One of my favorite Turkish phrases is “çok güzel”. It literally means “very beautiful”, but Turks say it all. the. time. Once we learned the phrase I could hear people saying it across a restaurant, on the beach, on the dolmuş, basically everywhere. It seems like you can use it to describe the taste of something, the beauty of a place, the weather, a girl (not boys though!!), an experience. And often a hand gesture consisting of putting your fingers pointing upwards, with your palm facing you, and your thumb touching your forefinger, accompanies the phrase. I think it’s the earnestness with which it’s said that really appeals to me.

çok güzel!

We even surprised other Turks with the amount of Turkish we had picked up.
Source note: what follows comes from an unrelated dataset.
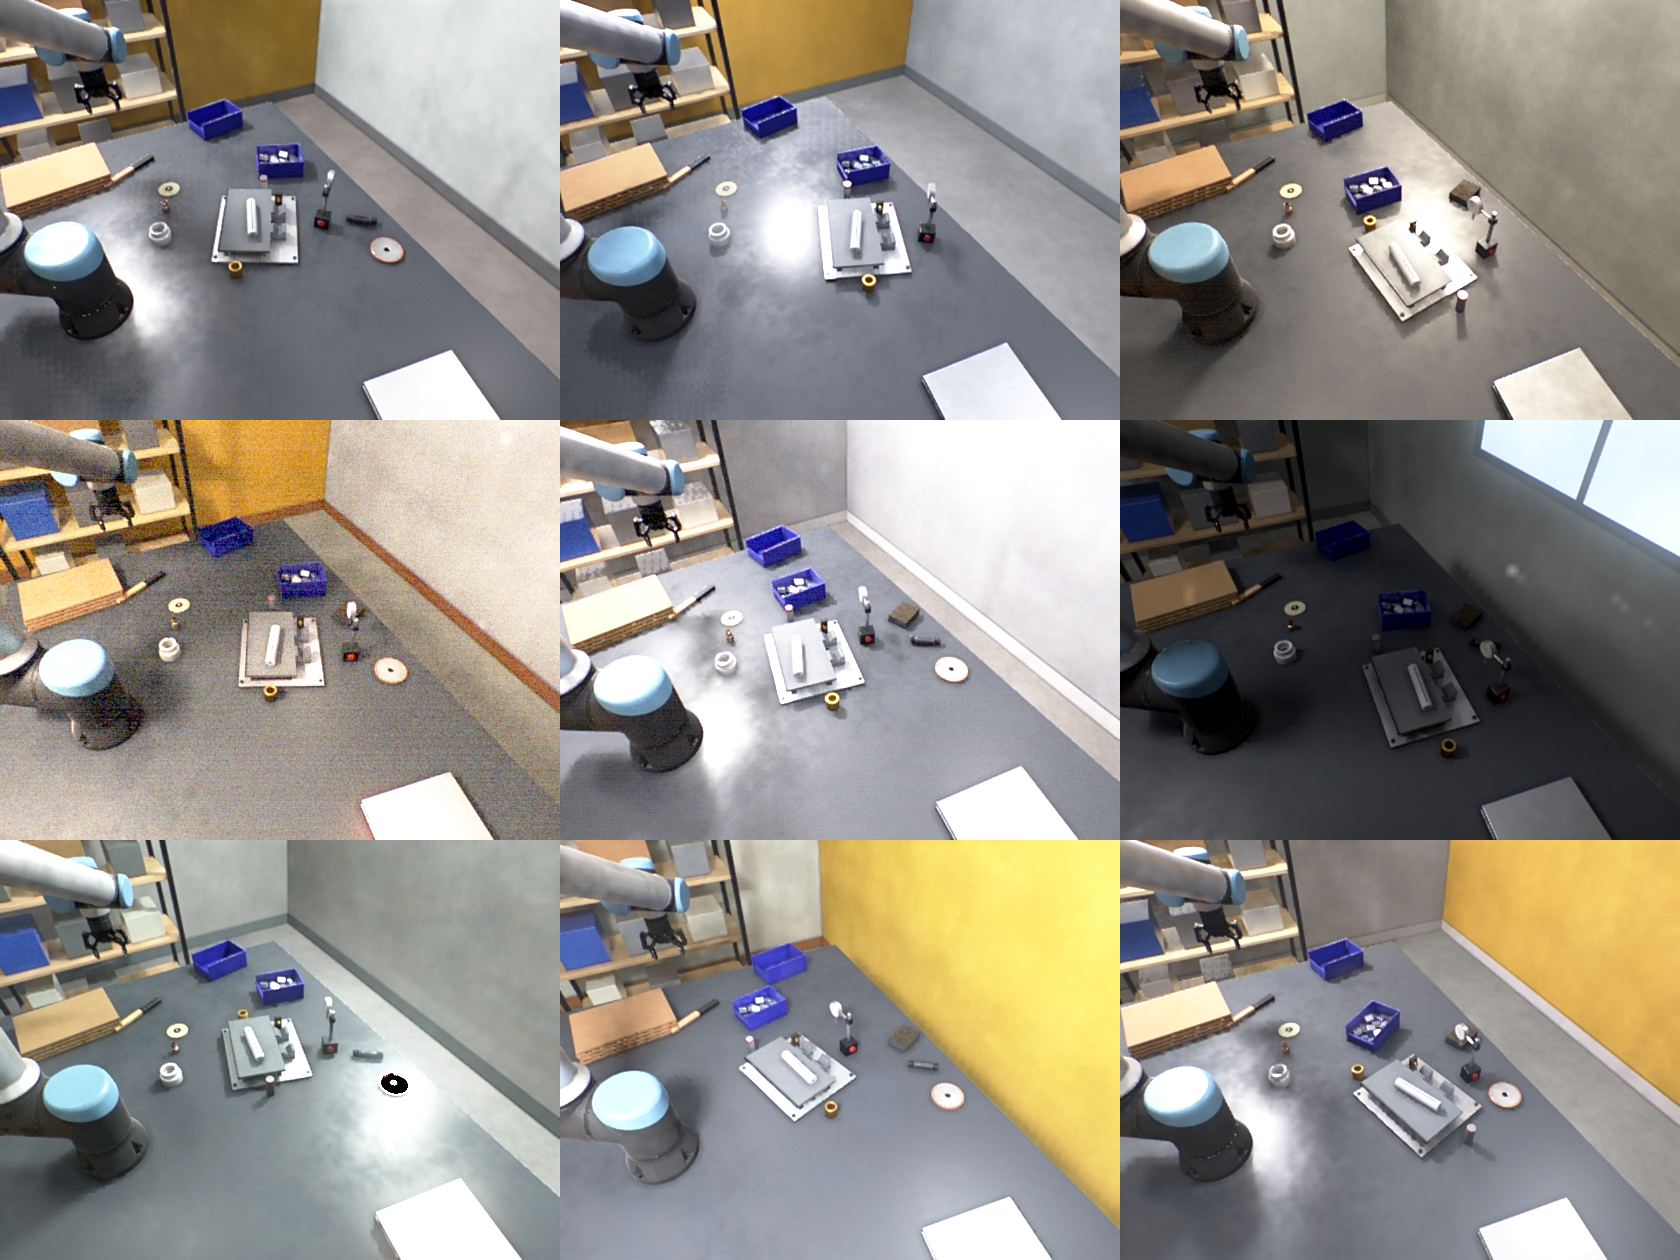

Last night we were trying to get back into the center of Kuşadası to move on to Selçuk but the dolmuşes kept passing us by because they were full. So just for kicks we put our thumb to hitchhike. And a car actually stopped! Three Turkish college students were super nice and gave us a ride into town. And as we were chatting and telling them about our experiences, we listed off a whole bunch of Turkish words for various fruits and vegetables and describing what the farm was like. (“çok sıcak” – “too hot” – was an all encompassing phrase.) They were like, “uh, wow you know a lot of random words in Turkish. And by the way why did you want to be on a farm??”